Nicole Yvette Lamb-Hale formerly served as Assistant Secretary of Commerce for Manufacturing and Services. She was confirmed by the United States Senate on February 11, 2010. Prior to being confirmed as Assistant Secretary, she served as Deputy General Counsel of the United States Commerce Department. Currently, she is vice president, Chief Legal Officer and Corporate Secretary for Cummins.

== Life and work ==
Lamb-Hale was born in Detroit, Michigan. She received her B.A. with high honors from the University of Michigan in 1988 and her J.D. from Harvard Law School in 1991.

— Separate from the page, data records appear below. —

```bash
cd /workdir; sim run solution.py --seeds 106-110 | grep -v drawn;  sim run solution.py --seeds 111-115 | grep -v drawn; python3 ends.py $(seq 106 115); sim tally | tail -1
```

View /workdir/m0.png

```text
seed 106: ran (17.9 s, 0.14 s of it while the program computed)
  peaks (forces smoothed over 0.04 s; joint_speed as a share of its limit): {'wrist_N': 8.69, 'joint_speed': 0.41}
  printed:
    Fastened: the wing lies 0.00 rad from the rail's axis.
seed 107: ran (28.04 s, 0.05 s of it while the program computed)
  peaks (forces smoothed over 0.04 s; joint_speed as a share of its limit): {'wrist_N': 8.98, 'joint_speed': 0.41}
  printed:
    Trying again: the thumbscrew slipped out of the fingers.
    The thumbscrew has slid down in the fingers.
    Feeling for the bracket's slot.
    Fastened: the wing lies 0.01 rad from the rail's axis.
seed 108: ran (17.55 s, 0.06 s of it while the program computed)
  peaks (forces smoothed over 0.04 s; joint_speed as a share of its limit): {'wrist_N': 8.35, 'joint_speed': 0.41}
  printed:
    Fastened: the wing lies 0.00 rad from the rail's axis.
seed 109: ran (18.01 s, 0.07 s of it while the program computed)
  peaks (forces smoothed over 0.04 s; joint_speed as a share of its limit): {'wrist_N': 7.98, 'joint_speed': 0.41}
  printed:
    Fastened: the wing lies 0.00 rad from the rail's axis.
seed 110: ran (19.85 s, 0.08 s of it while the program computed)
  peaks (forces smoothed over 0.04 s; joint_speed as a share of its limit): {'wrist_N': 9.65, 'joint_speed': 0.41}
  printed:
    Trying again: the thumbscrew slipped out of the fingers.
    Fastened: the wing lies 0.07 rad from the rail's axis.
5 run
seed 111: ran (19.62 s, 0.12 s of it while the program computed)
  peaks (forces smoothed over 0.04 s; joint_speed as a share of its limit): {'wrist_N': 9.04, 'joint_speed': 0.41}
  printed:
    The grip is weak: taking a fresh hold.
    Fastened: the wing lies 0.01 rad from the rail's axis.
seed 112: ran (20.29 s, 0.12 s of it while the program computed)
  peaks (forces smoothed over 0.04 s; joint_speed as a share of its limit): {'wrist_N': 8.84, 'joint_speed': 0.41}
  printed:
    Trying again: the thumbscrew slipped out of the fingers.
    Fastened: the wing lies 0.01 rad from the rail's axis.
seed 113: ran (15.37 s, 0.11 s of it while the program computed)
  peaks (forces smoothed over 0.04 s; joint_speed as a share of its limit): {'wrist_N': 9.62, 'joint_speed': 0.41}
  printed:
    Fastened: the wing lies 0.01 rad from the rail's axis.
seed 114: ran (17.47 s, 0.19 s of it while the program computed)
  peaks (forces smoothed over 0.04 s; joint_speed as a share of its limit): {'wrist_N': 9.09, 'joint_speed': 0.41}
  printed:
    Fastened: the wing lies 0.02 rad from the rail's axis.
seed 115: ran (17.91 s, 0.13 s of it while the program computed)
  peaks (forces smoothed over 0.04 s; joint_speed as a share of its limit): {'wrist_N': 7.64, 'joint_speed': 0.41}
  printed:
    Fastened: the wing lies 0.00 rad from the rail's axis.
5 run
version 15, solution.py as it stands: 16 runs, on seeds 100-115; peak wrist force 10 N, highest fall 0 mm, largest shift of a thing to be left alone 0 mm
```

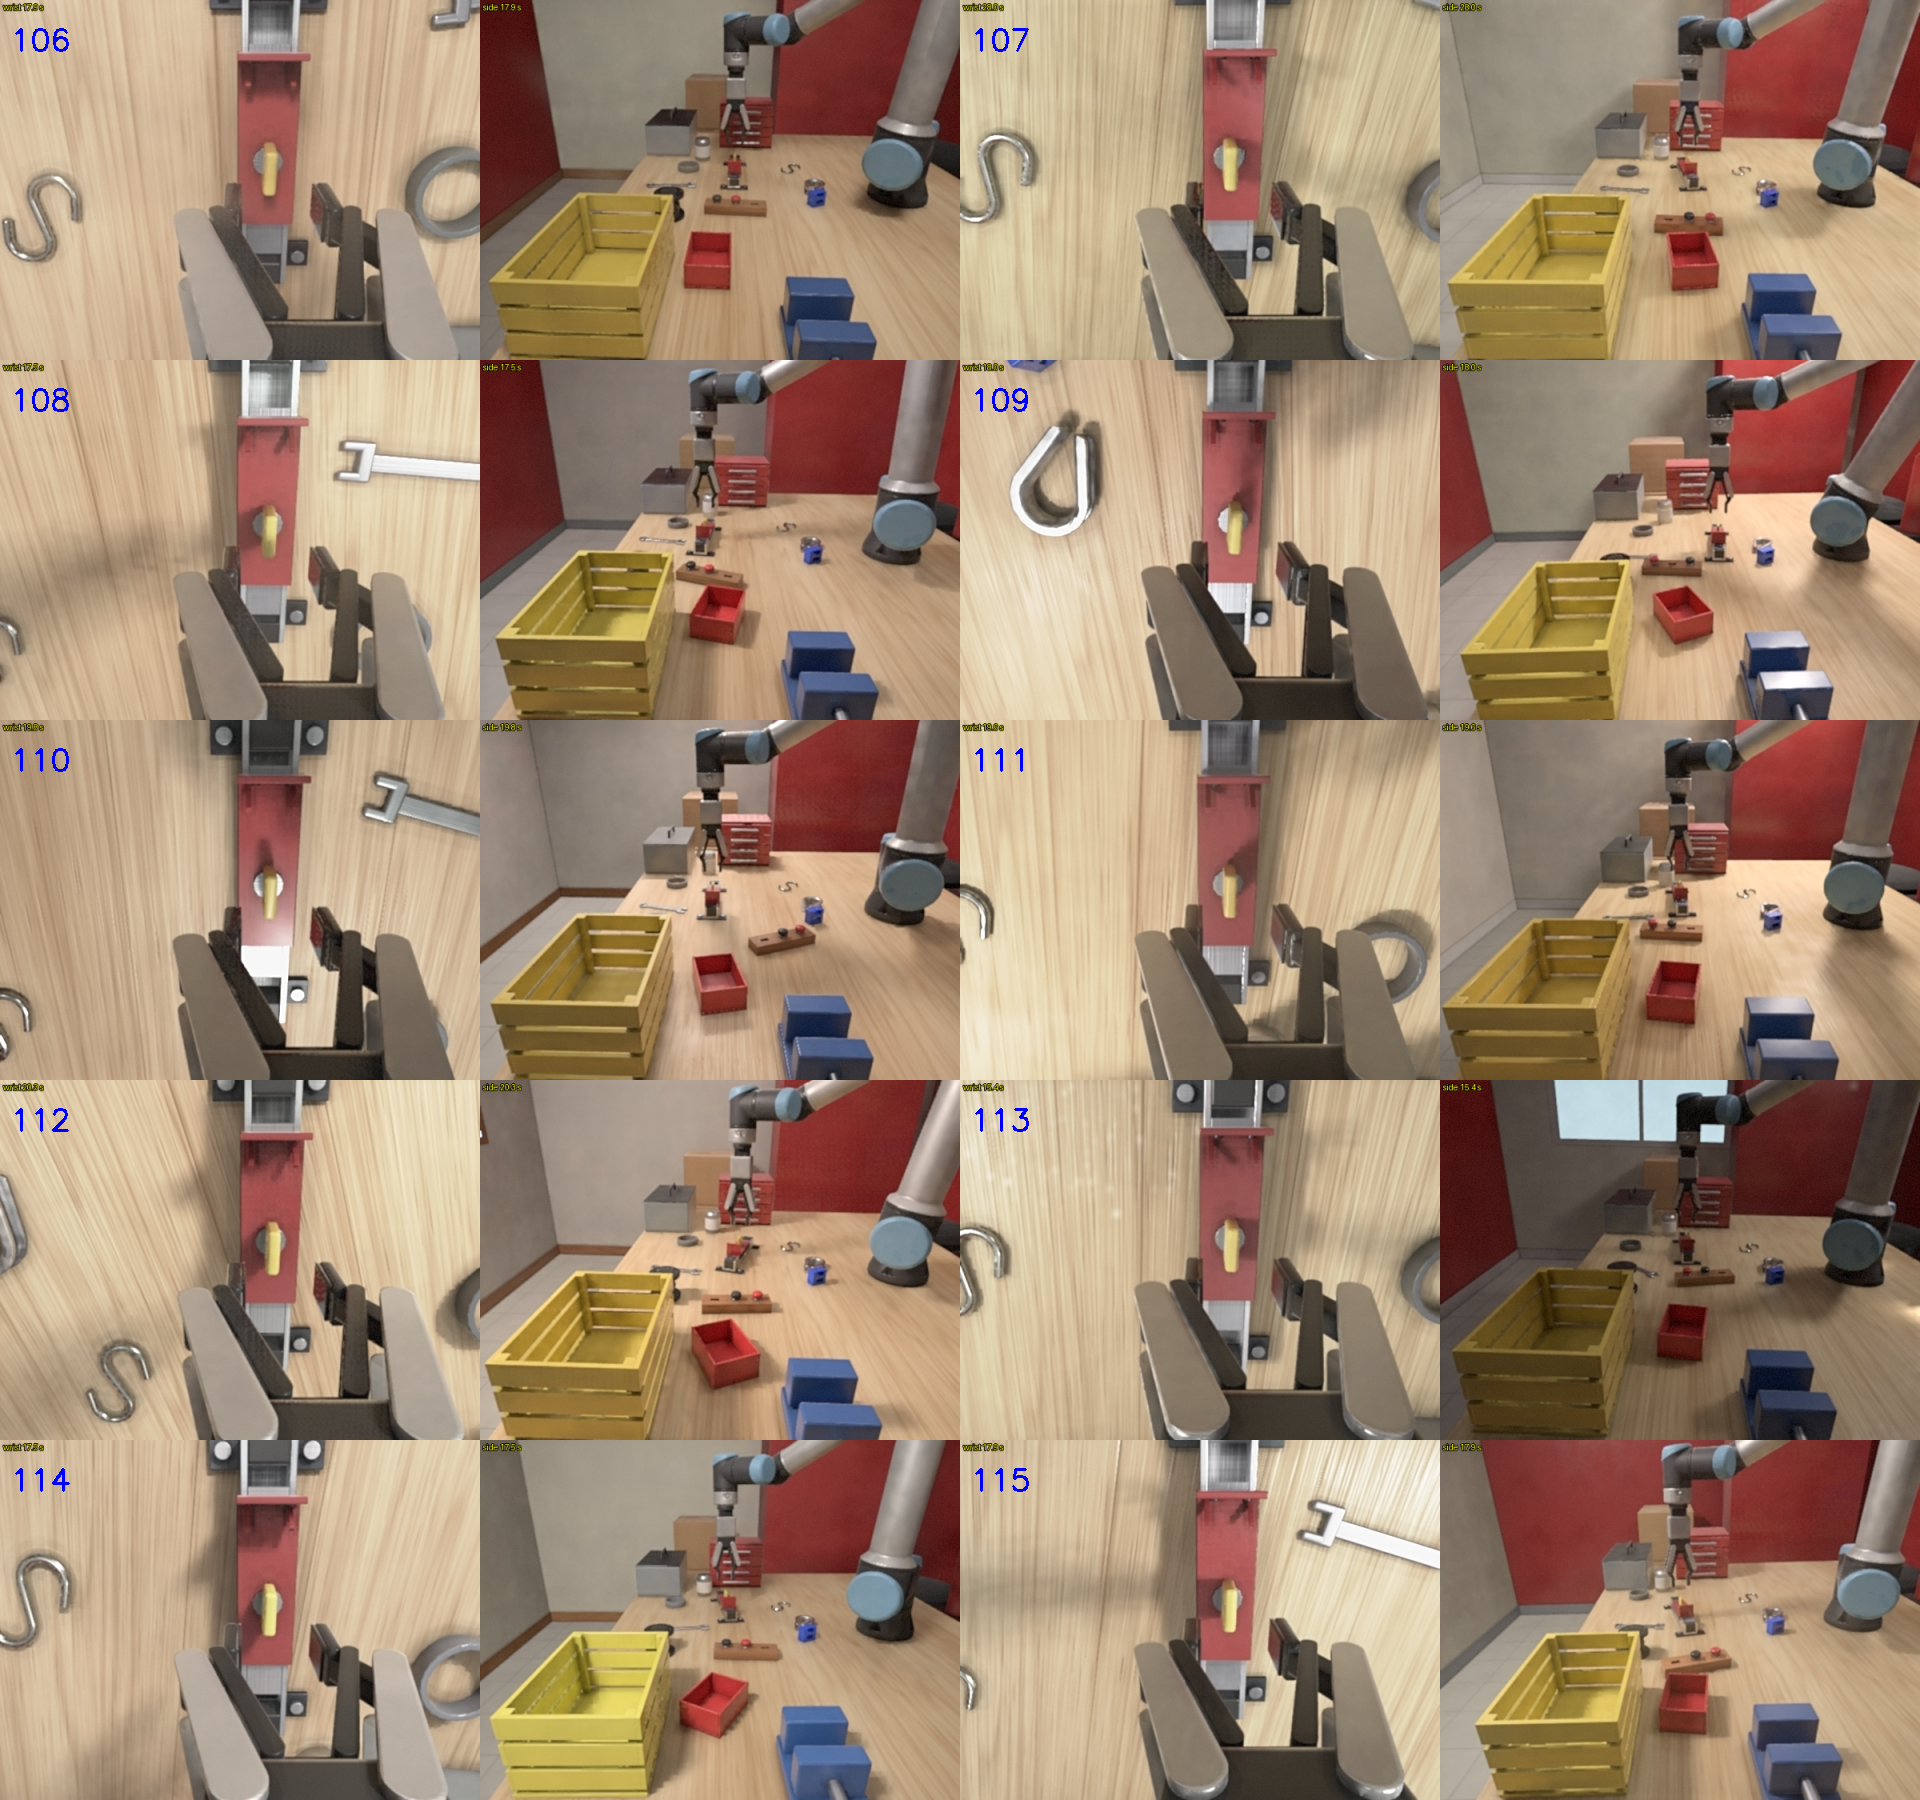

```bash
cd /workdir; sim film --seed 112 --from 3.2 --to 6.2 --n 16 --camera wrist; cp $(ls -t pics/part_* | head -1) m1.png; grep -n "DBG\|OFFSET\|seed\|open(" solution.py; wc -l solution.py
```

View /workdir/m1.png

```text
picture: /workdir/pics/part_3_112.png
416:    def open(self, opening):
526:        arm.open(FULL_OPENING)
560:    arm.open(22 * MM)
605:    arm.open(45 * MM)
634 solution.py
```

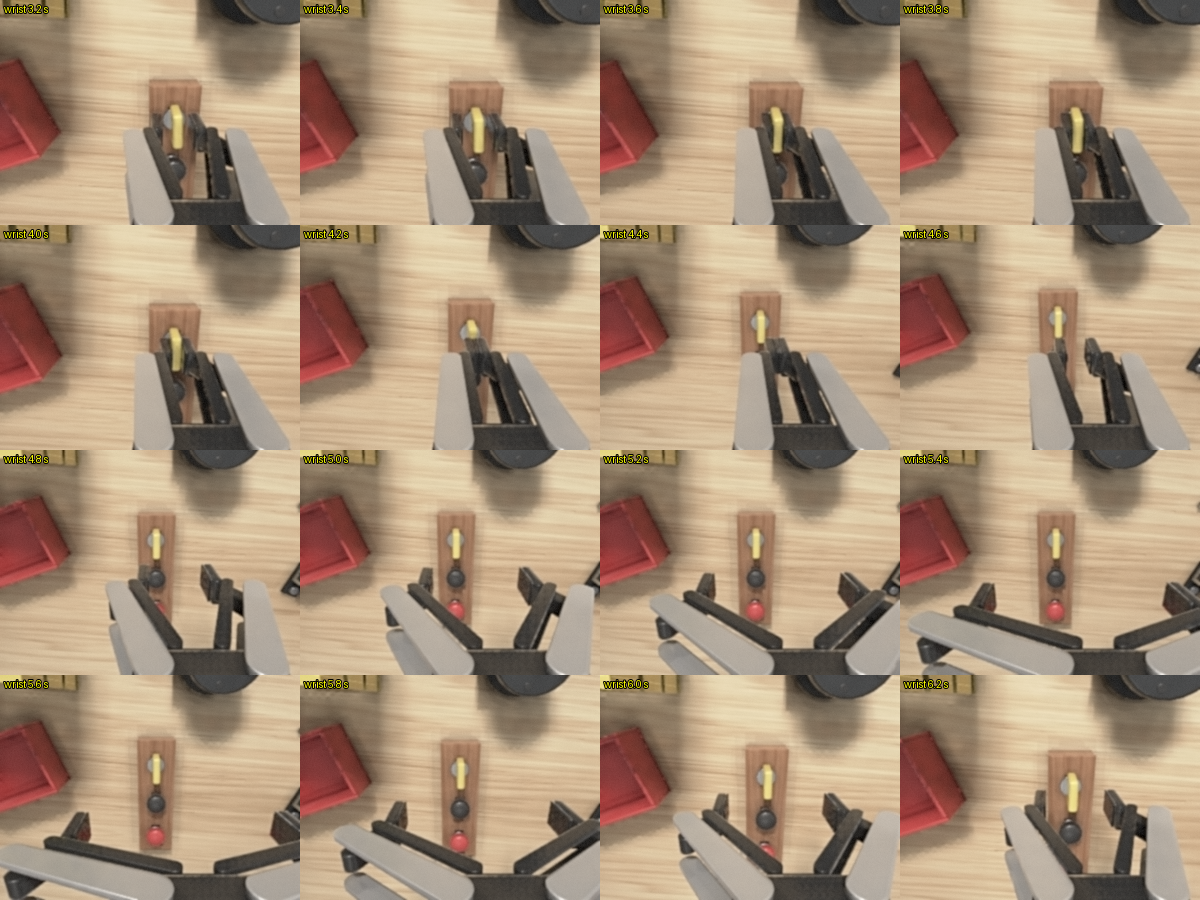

Before beginning her government service, Lamb-Hale was an equity partner in two international law firms where she specialized in business restructuring and public finance. She joined the law firm of Foley & Lardner in Detroit, and served as managing partner of the firm's Detroit office.

She was a presidential appointee to the U.S. Department of Commerce as the Deputy General Counsel and performed duties as the Chief Operating Officer of that office.

Another presidential appointment named her Assistant Secretary for Manufacturing and Services in the U.S. Department of Commerce's International Trade Administration (ITA). As the ITA Chief Executive Officer, she connected U.S. industry with the federal government it ease access to international markets for U.S. exports.

At Cummins, she takes responsibility for the company's legal matters around the world and oversees teams of attorneys and legal professionals.

She is a life member of Delta Sigma Theta sorority; a member of The Links, Incorporated; and a member of Jack & Jill of America. In addition, Lamb-Hale served as a member of President Barack Obama's National Finance Committee and was a co-chair and Deputy General Counsel of the Michigan Campaign for Change. She was also selected as one of the 50 Black Women Over 50.